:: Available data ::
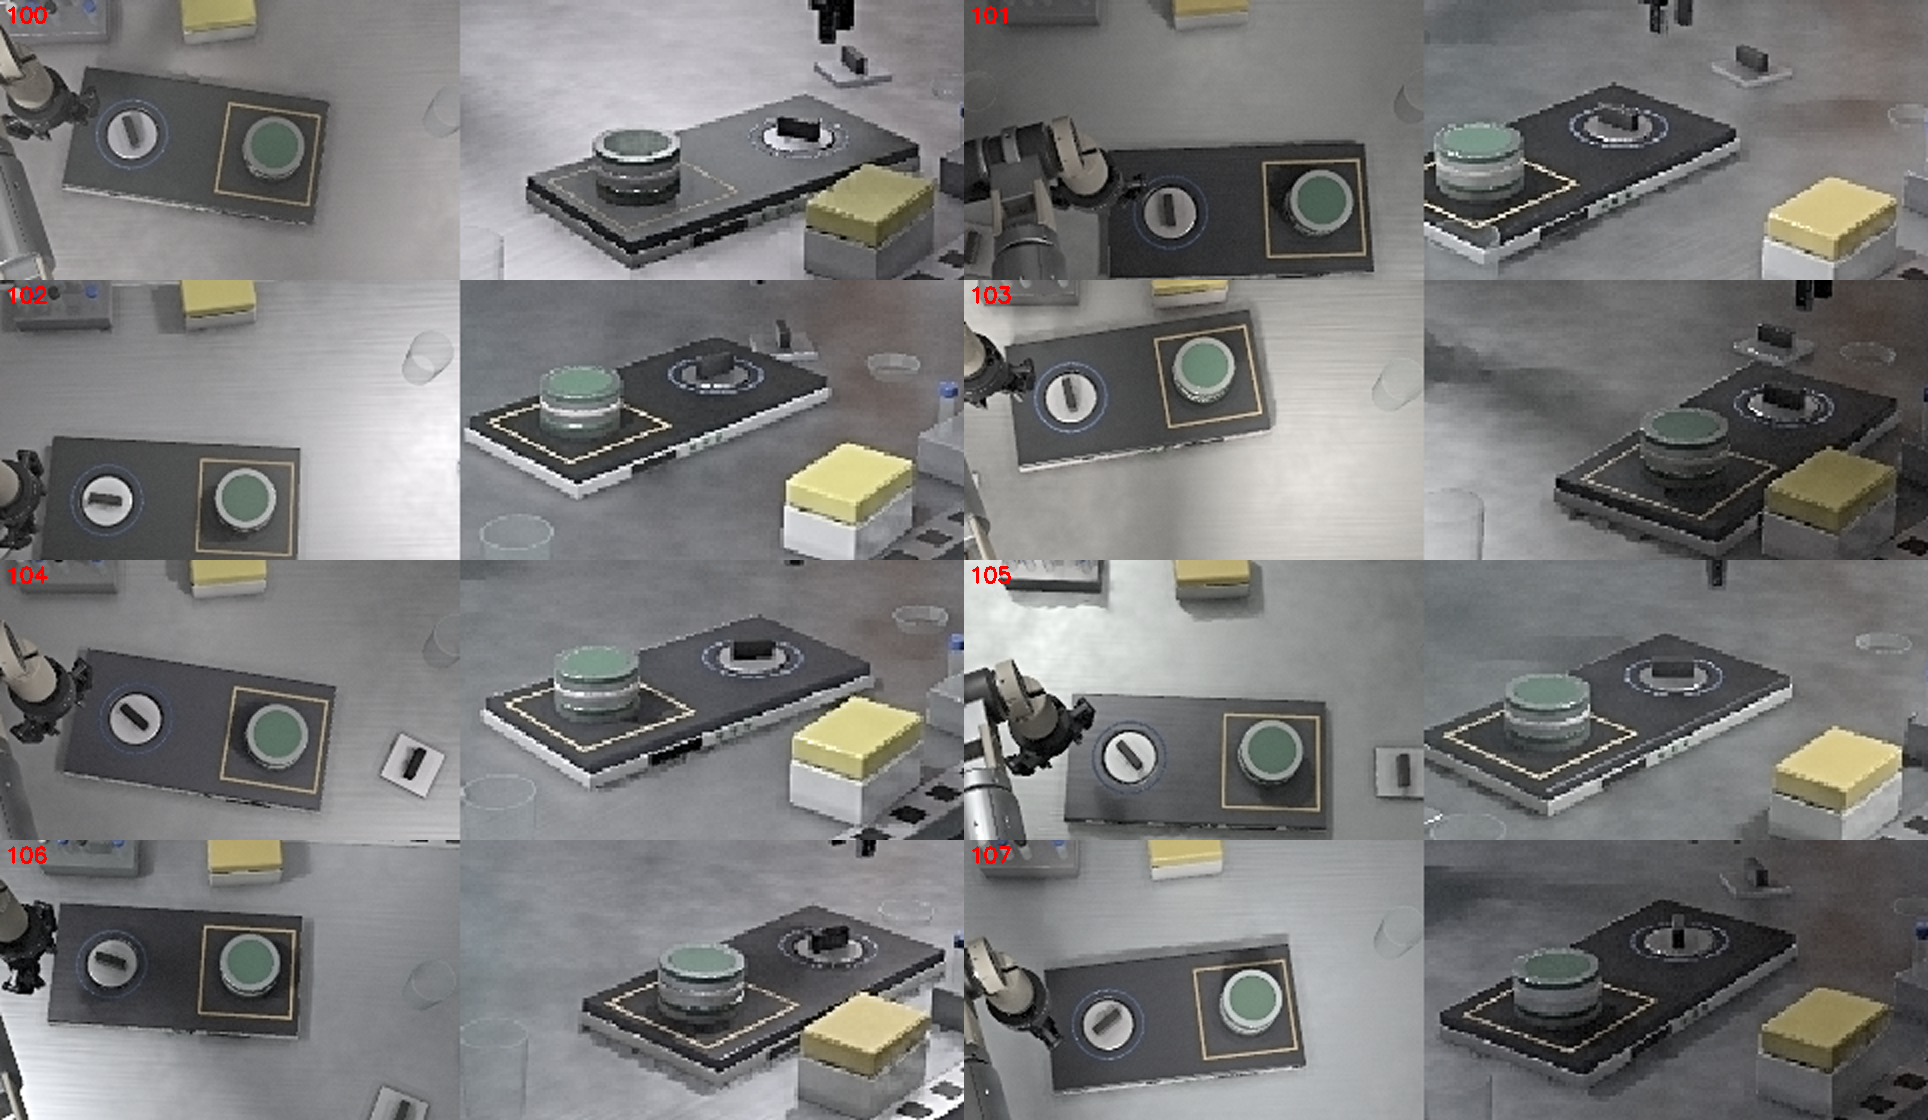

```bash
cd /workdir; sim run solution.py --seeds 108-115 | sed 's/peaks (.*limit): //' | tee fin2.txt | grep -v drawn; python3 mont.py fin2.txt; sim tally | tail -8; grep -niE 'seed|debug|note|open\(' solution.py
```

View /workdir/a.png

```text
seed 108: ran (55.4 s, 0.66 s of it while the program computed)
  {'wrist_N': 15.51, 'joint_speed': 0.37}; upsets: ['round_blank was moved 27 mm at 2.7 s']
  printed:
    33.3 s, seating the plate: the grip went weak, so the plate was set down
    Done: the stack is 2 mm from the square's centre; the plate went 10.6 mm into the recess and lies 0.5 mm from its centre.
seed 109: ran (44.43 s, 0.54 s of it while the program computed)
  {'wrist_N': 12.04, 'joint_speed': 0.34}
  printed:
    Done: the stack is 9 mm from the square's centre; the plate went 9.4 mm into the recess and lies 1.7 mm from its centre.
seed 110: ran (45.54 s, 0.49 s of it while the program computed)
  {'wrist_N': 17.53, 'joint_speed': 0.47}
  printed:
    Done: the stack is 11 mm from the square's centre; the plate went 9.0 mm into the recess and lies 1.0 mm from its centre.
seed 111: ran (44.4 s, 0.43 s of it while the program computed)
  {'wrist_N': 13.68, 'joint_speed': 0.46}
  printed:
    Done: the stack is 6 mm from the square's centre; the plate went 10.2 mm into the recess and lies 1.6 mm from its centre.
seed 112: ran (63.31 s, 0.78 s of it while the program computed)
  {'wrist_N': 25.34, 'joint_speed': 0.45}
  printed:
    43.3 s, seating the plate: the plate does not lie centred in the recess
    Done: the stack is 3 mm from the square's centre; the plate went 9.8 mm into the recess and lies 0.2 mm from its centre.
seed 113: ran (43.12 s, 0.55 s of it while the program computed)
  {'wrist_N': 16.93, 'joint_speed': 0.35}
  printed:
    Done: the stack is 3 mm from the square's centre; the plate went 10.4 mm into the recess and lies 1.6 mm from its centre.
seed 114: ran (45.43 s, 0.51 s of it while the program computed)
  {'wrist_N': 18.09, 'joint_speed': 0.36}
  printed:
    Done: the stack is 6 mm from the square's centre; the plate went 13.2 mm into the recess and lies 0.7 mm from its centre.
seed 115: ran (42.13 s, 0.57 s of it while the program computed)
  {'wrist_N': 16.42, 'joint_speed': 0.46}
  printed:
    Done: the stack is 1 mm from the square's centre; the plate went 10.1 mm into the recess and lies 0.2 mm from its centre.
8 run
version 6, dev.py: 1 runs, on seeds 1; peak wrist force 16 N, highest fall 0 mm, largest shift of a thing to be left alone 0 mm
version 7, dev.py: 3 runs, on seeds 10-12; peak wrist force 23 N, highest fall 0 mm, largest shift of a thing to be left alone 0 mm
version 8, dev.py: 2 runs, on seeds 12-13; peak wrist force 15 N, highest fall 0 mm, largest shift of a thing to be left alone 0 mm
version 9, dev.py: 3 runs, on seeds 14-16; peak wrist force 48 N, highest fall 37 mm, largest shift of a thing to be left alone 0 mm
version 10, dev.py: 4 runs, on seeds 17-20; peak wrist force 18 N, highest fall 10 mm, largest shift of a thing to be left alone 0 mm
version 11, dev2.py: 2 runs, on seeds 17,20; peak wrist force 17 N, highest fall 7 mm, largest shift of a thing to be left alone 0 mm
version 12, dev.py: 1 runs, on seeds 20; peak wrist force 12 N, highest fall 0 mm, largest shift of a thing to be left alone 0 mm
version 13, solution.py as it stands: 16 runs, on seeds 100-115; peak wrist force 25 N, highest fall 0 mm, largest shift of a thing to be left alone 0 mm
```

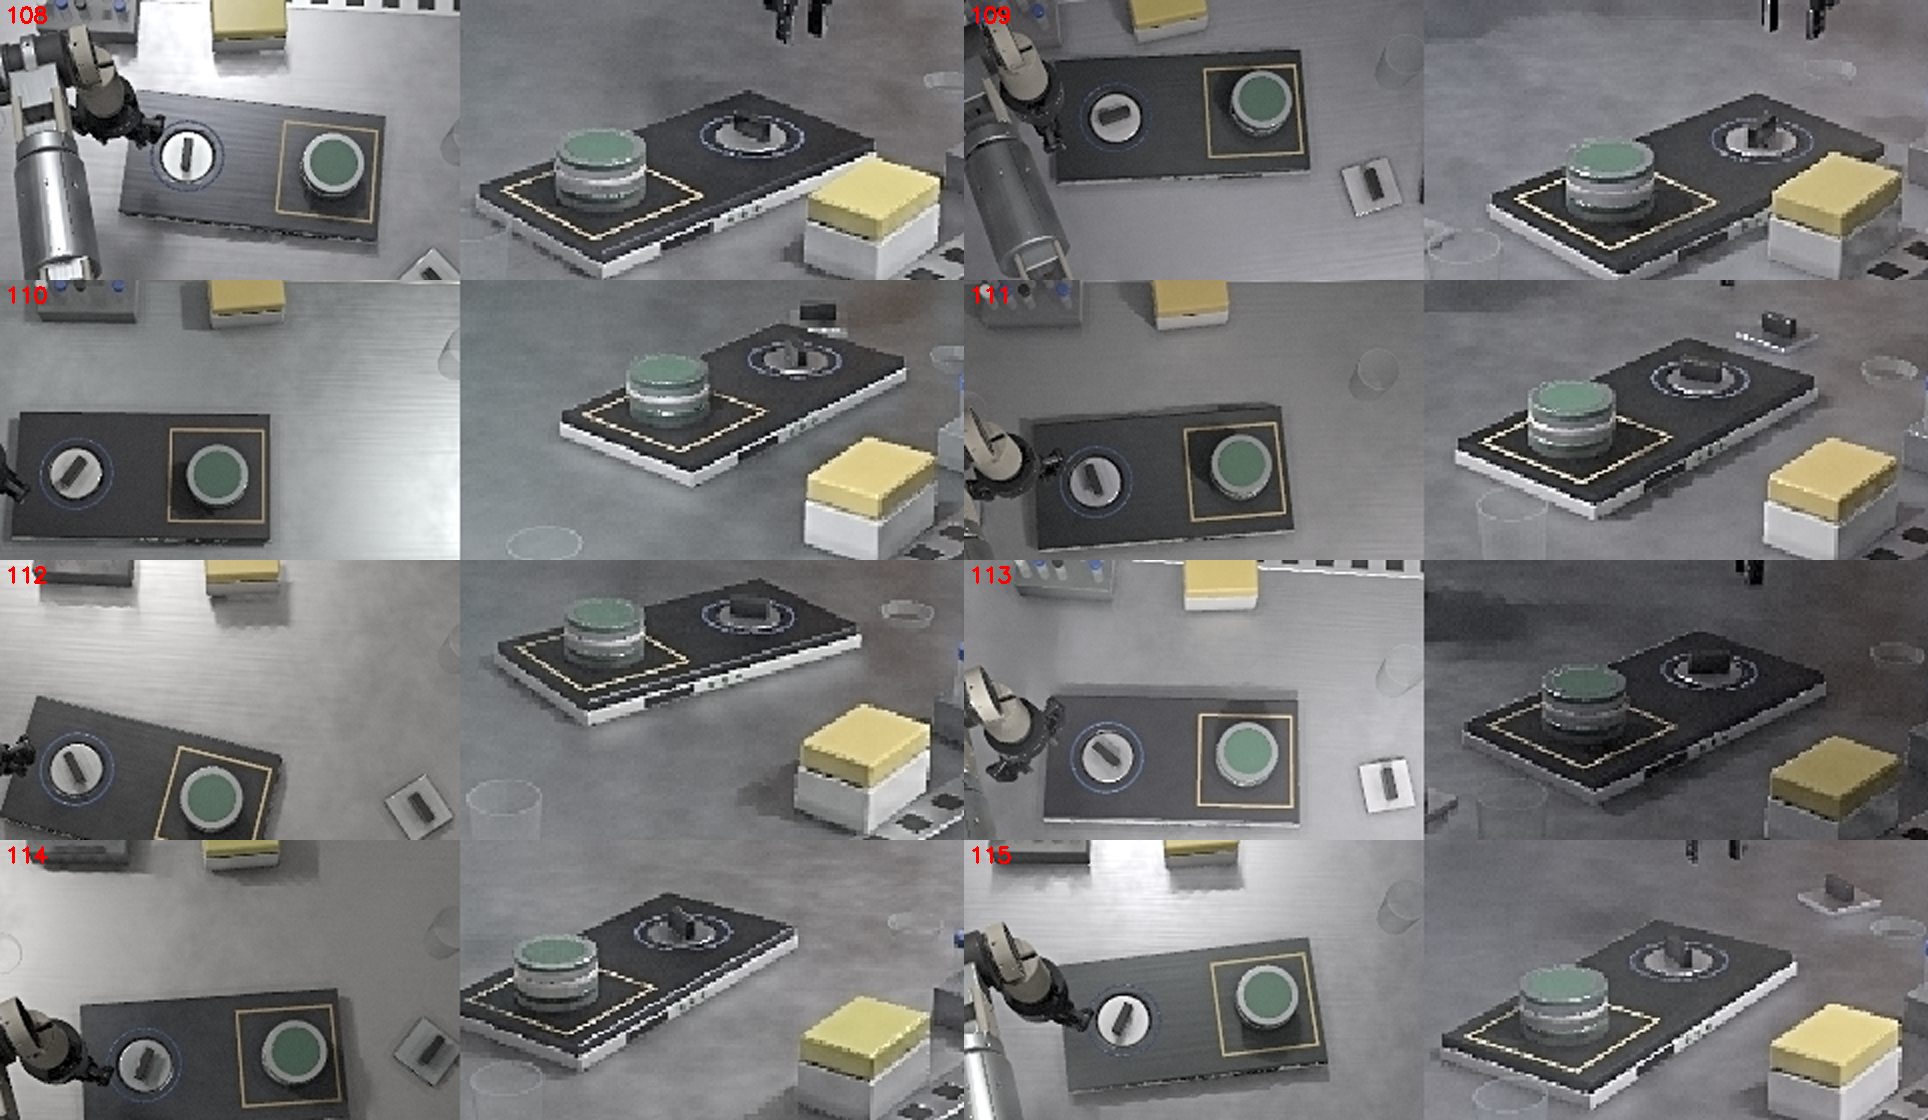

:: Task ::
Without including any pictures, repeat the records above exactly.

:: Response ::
```bash
cd /workdir; sim run solution.py --seeds 108-115 | sed 's/peaks (.*limit): //' | tee fin2.txt | grep -v drawn; python3 mont.py fin2.txt; sim tally | tail -8; grep -niE 'seed|debug|note|open\(' solution.py
```

View /workdir/a.png

```text
seed 108: ran (55.4 s, 0.66 s of it while the program computed)
  {'wrist_N': 15.51, 'joint_speed': 0.37}; upsets: ['round_blank was moved 27 mm at 2.7 s']
  printed:
    33.3 s, seating the plate: the grip went weak, so the plate was set down
    Done: the stack is 2 mm from the square's centre; the plate went 10.6 mm into the recess and lies 0.5 mm from its centre.
seed 109: ran (44.43 s, 0.54 s of it while the program computed)
  {'wrist_N': 12.04, 'joint_speed': 0.34}
  printed:
    Done: the stack is 9 mm from the square's centre; the plate went 9.4 mm into the recess and lies 1.7 mm from its centre.
seed 110: ran (45.54 s, 0.49 s of it while the program computed)
  {'wrist_N': 17.53, 'joint_speed': 0.47}
  printed:
    Done: the stack is 11 mm from the square's centre; the plate went 9.0 mm into the recess and lies 1.0 mm from its centre.
seed 111: ran (44.4 s, 0.43 s of it while the program computed)
  {'wrist_N': 13.68, 'joint_speed': 0.46}
  printed:
    Done: the stack is 6 mm from the square's centre; the plate went 10.2 mm into the recess and lies 1.6 mm from its centre.
seed 112: ran (63.31 s, 0.78 s of it while the program computed)
  {'wrist_N': 25.34, 'joint_speed': 0.45}
  printed:
    43.3 s, seating the plate: the plate does not lie centred in the recess
    Done: the stack is 3 mm from the square's centre; the plate went 9.8 mm into the recess and lies 0.2 mm from its centre.
seed 113: ran (43.12 s, 0.55 s of it while the program computed)
  {'wrist_N': 16.93, 'joint_speed': 0.35}
  printed:
    Done: the stack is 3 mm from the square's centre; the plate went 10.4 mm into the recess and lies 1.6 mm from its centre.
seed 114: ran (45.43 s, 0.51 s of it while the program computed)
  {'wrist_N': 18.09, 'joint_speed': 0.36}
  printed:
    Done: the stack is 6 mm from the square's centre; the plate went 13.2 mm into the recess and lies 0.7 mm from its centre.
seed 115: ran (42.13 s, 0.57 s of it while the program computed)
  {'wrist_N': 16.42, 'joint_speed': 0.46}
  printed:
    Done: the stack is 1 mm from the square's centre; the plate went 10.1 mm into the recess and lies 0.2 mm from its centre.
8 run
version 6, dev.py: 1 runs, on seeds 1; peak wrist force 16 N, highest fall 0 mm, largest shift of a thing to be left alone 0 mm
version 7, dev.py: 3 runs, on seeds 10-12; peak wrist force 23 N, highest fall 0 mm, largest shift of a thing to be left alone 0 mm
version 8, dev.py: 2 runs, on seeds 12-13; peak wrist force 15 N, highest fall 0 mm, largest shift of a thing to be left alone 0 mm
version 9, dev.py: 3 runs, on seeds 14-16; peak wrist force 48 N, highest fall 37 mm, largest shift of a thing to be left alone 0 mm
version 10, dev.py: 4 runs, on seeds 17-20; peak wrist force 18 N, highest fall 10 mm, largest shift of a thing to be left alone 0 mm
version 11, dev2.py: 2 runs, on seeds 17,20; peak wrist force 17 N, highest fall 7 mm, largest shift of a thing to be left alone 0 mm
version 12, dev.py: 1 runs, on seeds 20; peak wrist force 12 N, highest fall 0 mm, largest shift of a thing to be left alone 0 mm
version 13, solution.py as it stands: 16 runs, on seeds 100-115; peak wrist force 25 N, highest fall 0 mm, largest shift of a thing to be left alone 0 mm
```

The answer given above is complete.